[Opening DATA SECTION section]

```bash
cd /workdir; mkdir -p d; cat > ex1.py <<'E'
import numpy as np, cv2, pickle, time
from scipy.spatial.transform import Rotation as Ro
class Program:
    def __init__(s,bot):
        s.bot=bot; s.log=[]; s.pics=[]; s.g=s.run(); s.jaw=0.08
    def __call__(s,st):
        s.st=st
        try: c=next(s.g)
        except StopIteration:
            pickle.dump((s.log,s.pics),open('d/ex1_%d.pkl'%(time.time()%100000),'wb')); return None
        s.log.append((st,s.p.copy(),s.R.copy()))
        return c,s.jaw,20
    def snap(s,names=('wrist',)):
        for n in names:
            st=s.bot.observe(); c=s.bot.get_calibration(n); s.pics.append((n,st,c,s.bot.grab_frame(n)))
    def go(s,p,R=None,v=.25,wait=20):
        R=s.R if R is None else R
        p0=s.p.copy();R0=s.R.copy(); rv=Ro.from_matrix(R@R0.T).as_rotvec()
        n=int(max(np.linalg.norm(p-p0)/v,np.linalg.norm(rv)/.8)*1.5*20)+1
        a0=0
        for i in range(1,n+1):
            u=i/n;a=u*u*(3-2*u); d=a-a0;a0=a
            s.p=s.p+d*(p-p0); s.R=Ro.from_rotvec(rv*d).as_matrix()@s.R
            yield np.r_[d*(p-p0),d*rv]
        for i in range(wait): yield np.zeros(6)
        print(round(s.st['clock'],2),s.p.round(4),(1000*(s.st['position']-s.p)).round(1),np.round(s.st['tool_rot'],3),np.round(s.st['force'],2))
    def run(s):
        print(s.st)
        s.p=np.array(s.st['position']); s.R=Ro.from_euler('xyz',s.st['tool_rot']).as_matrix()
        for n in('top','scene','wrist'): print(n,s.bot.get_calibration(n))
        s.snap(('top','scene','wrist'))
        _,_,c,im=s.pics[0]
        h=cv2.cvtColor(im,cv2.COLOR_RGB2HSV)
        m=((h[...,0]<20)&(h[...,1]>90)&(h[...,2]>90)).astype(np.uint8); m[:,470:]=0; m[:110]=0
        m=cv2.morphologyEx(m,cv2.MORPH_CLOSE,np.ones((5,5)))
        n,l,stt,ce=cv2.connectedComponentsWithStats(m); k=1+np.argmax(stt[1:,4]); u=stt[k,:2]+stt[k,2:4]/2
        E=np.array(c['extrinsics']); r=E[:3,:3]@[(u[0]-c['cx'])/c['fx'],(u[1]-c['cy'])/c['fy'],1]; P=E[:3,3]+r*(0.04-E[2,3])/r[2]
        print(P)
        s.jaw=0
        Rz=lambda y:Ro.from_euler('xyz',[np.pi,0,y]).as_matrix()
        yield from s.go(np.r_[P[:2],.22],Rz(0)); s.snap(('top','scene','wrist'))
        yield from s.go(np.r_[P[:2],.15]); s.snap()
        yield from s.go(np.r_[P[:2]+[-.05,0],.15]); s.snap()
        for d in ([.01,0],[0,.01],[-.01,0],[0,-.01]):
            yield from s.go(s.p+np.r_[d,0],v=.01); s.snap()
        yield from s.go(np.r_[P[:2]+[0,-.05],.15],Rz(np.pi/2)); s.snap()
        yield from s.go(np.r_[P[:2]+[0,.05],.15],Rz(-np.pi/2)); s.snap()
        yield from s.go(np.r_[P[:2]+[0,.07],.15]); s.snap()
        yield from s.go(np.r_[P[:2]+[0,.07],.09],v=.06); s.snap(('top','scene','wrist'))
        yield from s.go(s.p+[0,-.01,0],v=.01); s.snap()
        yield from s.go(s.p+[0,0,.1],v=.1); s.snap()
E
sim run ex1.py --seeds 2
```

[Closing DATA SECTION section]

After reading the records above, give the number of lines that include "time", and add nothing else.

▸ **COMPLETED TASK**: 2